One of the features of UCR’s “small and intensive” Liberal Arts & Sciences educational mode is the ubiquitous possibility of face-to-face discussions between students and faculty. Not just in the classroom, also during office hours, in the hallways of academic buildings, and in café’s and libraries and sports-clubs and museums around Middelburg.

We value the extra communication layers of face-to-face meetings enough that we normally ask all applicants who can make it to Middelburg to attend their admissions interviews in person. In practice, this has resulted in the majority of Dutch and Belgian applicants being interviewed in person, while the majority of others have been interviewed via Skype and Zoom. This begs the question: What effects might such a difference in the nature of first encounters with UCR faculty have upon the types of (near-) native and foreign students that choose to join our community?

I became a full member of UCR’s team of admissions interviewers only in January, and only a handful of the interviews that I performed were before the onset of the Corona crisis. Afterwards, student-teacher interactions in much of real life moved into the world of Zoom and Skype. Therefore, most of my experience in talking with eager/nervous/curious/confused/inspired/inspiring applicants from nearby and far away have all been framed by the same window within the same laptop screen. This means that I have not been able to gather many new insights into the effects of different interview formats. Instead, both new and current students, framed by the same laptop screen, amazed me in how much they have in common with one another:

  • A determination to pursue studies of several very different subjects, because not to do so would deny a part of who they are;
  • A love of talking about real, important questions and answers that makes it all too easy to hold an hour-long conversation that feels like just 15 minutes;
  • A fundamental need to be intellectually challenged, because if studies are easy, there must be much more that you could be learning;
  • A bit of frustration due the disruption of studies, more than overshadowed by willingness to adapt, and impressive success at so doing;
  • Real understanding of the challenges faced by the educators tasked with creating new ways to teach and assess them, and appreciation of and collaboration with those efforts;
  • Joy in the experience of getting to know  people and ideas  from different cultures;
  • Expressed passion by each and every one for tackling the problems of either environmental threats or social injustice or both;
  • Considerable skill at finding and reading/viewing all sorts of academic material online…  perhaps even enough to educate themselves… but…
  •  Missing oh-so-very-much real-world in-person learning and teaching, and looking forward oh-so-very-much to a Fall of 2020 at UCR when they can begin once again to share the world of the mind face-to-face.

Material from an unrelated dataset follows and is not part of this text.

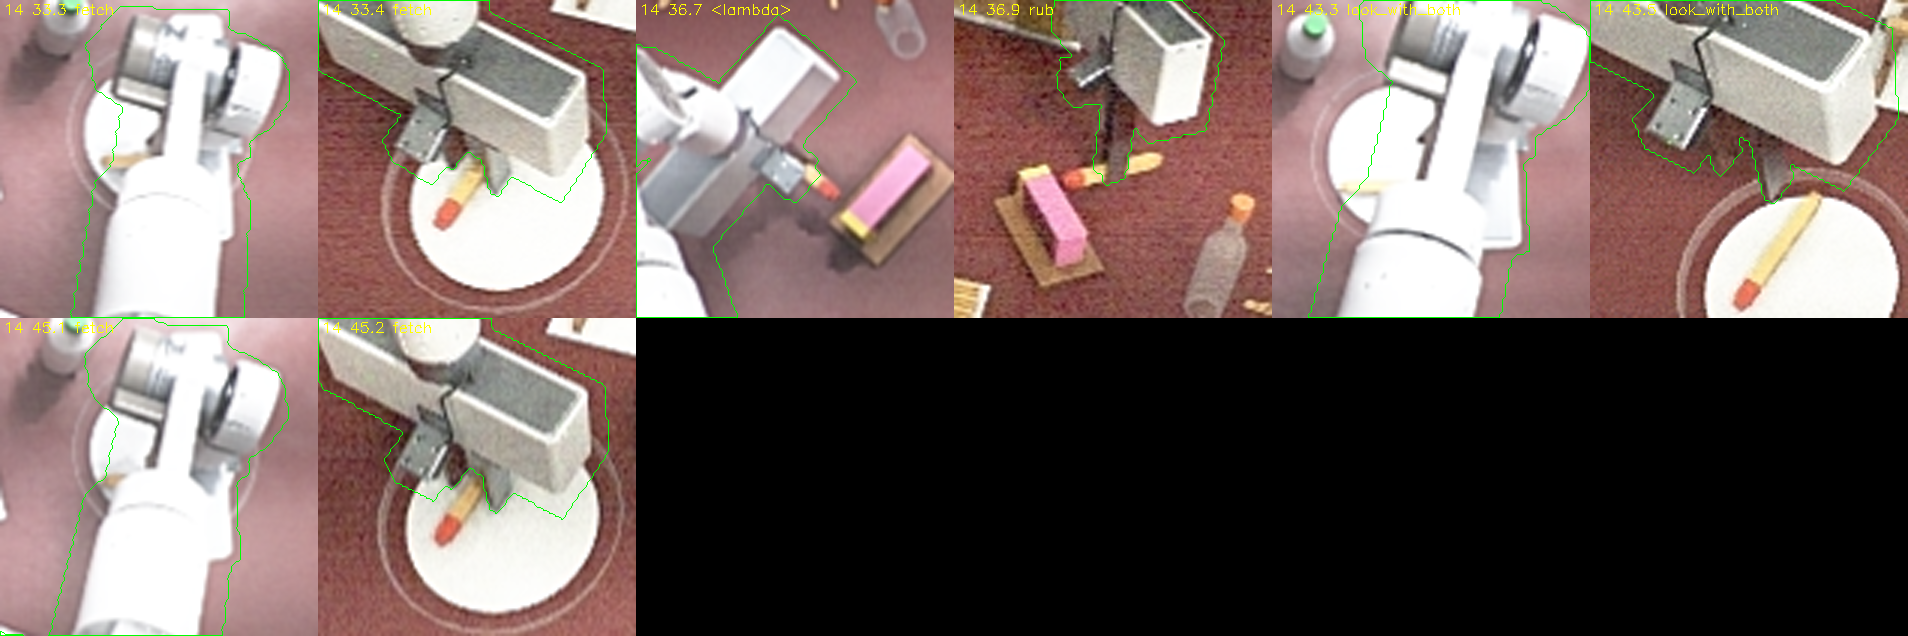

Should UCR, in the interest of fairness, switch to a uniform policy of online interviewing? Perhaps. I need more information before daring to answer that question. What I DO know now is that we should never, EVER abandon the face-to-face teaching and learning or any of the other core components of small and intensive, communal, broad-based, international, theoretical and practical Liberal Arts and Sciences  Higher Education that makes UCR such a special place to be.